3- Le paradigme dispose d'un principe d'exclusion : le paradigme exclut non seulement les données, énoncés et idées qui ne lui sont pas conformes, mais aussi les problèmes qu'il ne reconnaît pas. Ainsi, un paradigme de simplification (disjonction ou réduction) ne peut reconnaître l'existence du problème de la complexité.
4- Ce qu'il exclut n'existant pas, le paradigme rend aveugle. Ainsi, selon le paradigme structuraliste, le sujet, le devenir n'ont aucune réalité, et, selon le paradigme épistémo-structuraliste de Foucault, l'homme n'est qu'une invention épistémique. Dès lors, tout discours "humaniste" disqualifie celui qui le tient.
5- Le paradigme est invisible. Situé, comme nous l'avons dit, dans l'ordre inconscient et dans l'ordre sur-conscient, il est l'organisateur invisible du noyau organisationnel visible de la théorie, où il dispose d'une place invisible. Il est ainsi invisible dans l'organisation consciente qu'il contrôle. (Aussi, nos discours conscients sont d'autant moins conscients de leur sens qu'ils s'en croient totalement conscients.) Il est invisible par nature parce qu'il est toujours virtuel ; le paradigme n'est jamais formulé en tant que tel ; il n'existe que dans ses manifestations.
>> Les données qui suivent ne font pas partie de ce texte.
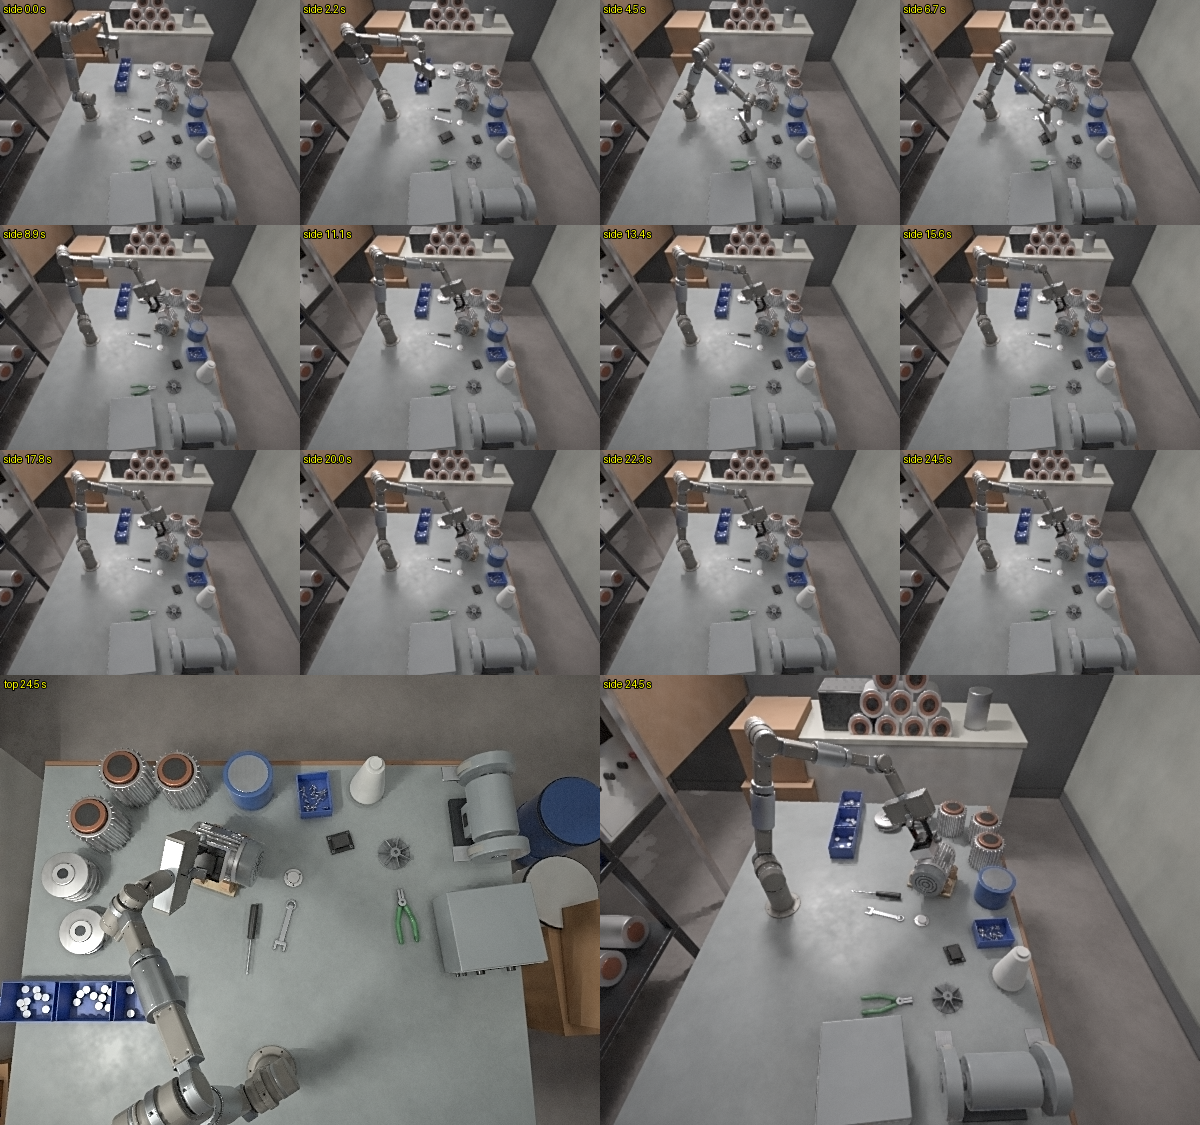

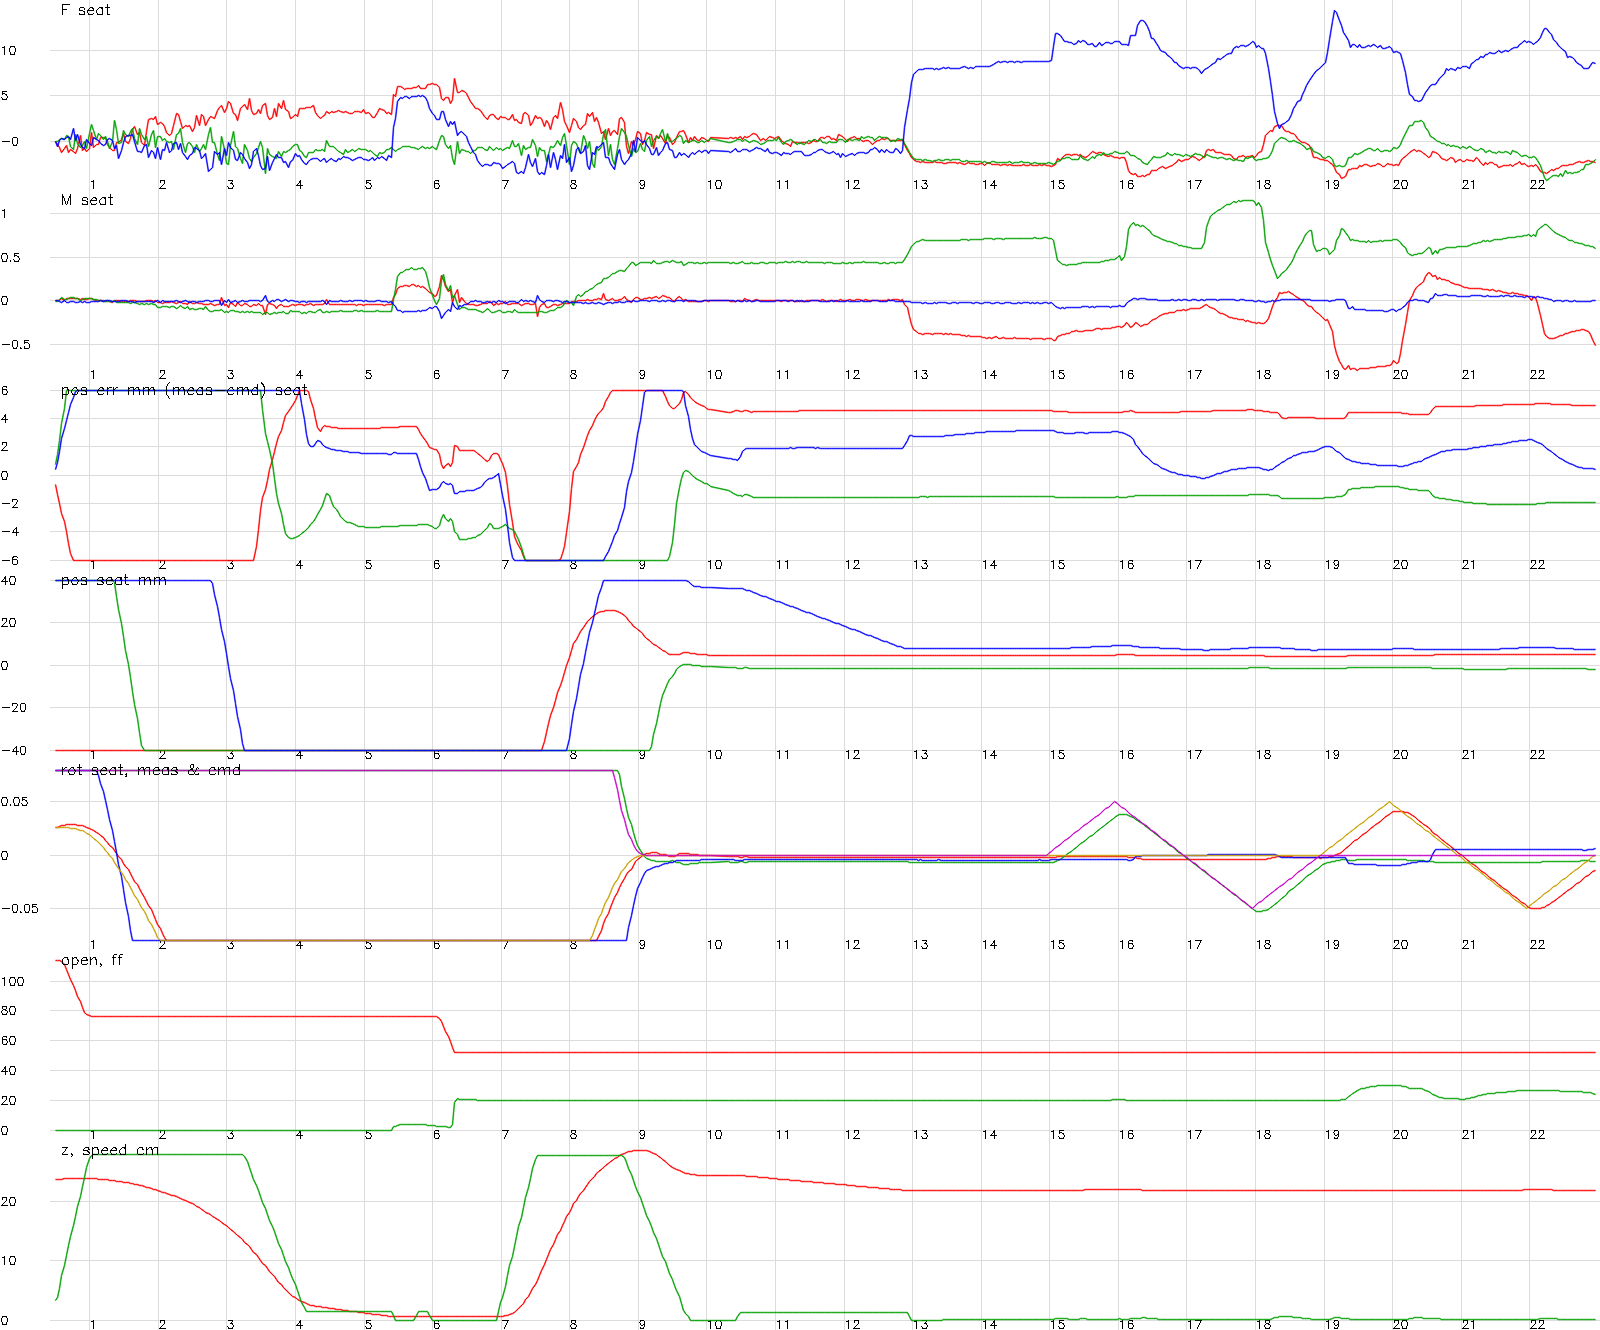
C'est le principe toujours virtuel qui sans cesse se manifeste et s'incarne dans ce qu'il génère. On ne peut en parler qu'à partir de ses actualisations, qui, comme le dit le sens grec du mot, l'exemplifient : il n'apparaît qu'à travers ses exemples.
6- Le paradigme crée de l'évidence en s'auto-occultant. Comme il est invisible, celui qui lui est soumis croit obéir aux faits, à l'expérience, à la logique, alors qu'il lui obéit en premier.
7- De plus, un paradigme est co-générateur du sentiment de réalité, puisque l'encadrage conceptuel et logique de ce qui est perçu comme réel relève de la détermination paradigmatique. Ainsi, celui qui obéit au paradigme de l'ordre-Roi croit que tous les phénomènes déterministes sont des faits réels et que les phénomènes aléatoires ne sont que des apparences.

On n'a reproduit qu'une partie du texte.